Express Laplace Transform of y(t) in given form.

[chinye11]

Homework Statement

y(t) solves the following IVP

y''(t) + 2y'(t) + 10y(t) = r(t)
y(0) = 2
y'(0) = 3
r(t) =
0 if t < 0
t if 0 ≤ t ≤ 1
0 if t > 1

Demonstrate that the laplace transform of y(t) is

Y(s) = \frac{2s+7}{s^{2}+2s+7} + \frac{e^{-s}}{s(s^{2}+2s+7)} + \frac{1}{s^{2}(s^{2}+2s+7)}+\frac{e^{-s}}{s^{2}(s^{2}+2s+7)}

Homework Equations

H(t) is the heaviside step function which is 0 when t is less than 0 and 1 when t is greater than 1, (undefined at 0.)

Tables of common laplace transforms are available on the internet e.g. http://www.rapidtables.com/math/calculus/laplace_transform.htm

3. Attempt at a Solution
Okay so I use the laplace transform on both sides of the equation with
r(t) defined as t H(t) - t H(t-1)

When I calculate this I finish with

\frac{2s+7}{s^{2}+2s+7} + \frac{1}{s^{2}(s^{2}+2s+7)}+\frac{e^{-s}}{s^{2}(s^{2}+2s+7)}

This is similar to the needed answer however I seem to have dropped a factor of se^-s on the right side somewhere and I cannot see any mistakes in the algebra.
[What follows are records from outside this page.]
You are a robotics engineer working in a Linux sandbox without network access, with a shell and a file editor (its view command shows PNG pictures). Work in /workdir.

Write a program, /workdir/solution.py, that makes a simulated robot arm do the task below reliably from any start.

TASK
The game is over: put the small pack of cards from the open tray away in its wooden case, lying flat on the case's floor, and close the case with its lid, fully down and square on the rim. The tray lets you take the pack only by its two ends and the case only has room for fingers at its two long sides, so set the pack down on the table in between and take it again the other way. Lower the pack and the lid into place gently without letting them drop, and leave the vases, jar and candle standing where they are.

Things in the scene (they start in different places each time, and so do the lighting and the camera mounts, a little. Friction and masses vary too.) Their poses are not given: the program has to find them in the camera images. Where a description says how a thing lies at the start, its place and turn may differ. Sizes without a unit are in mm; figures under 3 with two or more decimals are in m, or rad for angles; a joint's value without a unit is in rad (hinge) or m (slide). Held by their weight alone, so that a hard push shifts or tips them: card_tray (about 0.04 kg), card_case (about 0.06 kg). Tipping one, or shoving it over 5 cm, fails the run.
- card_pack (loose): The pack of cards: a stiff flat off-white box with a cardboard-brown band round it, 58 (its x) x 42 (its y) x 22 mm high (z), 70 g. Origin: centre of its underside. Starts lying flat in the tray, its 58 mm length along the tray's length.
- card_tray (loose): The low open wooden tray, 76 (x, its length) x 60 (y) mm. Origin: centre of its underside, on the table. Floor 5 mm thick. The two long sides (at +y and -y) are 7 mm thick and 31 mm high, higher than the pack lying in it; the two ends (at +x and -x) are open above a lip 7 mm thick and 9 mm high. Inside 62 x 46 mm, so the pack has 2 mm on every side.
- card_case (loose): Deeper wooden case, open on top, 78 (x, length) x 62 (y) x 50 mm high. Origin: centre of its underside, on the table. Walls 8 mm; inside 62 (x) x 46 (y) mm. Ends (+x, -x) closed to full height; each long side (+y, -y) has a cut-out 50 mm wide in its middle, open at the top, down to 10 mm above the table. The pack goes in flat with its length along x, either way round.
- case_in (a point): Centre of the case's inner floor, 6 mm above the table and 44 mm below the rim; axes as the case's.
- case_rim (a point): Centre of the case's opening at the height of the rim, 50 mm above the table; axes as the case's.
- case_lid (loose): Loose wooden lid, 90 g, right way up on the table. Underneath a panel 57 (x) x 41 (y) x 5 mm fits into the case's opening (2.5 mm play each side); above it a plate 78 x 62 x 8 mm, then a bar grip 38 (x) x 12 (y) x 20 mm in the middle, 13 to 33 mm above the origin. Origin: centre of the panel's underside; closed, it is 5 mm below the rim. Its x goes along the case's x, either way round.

Is my definition of r(t) correct and am I correct to say that the laplace transform of t H(t) - t H(t-1) is

\frac{1}{s^{2}} -e^{s}(\frac{1}{s^{2}})?

 

[LCKurtz]

Yes, $r(t) = t(H(t) - H(t-1))$ but you are missing a term in the transform. You can check it yourself by just calculating the integral$$
\int_0^1 te^{-st}\, dt$$

 

[chinye11]

OK, Thanks very much, I realized that I had applied the shifting theorem to an equation of the form:
y(t) (H(t-a)) when y(t-a) (H(t-a)) is required

This dropped a H(t-1) term which was the missing term.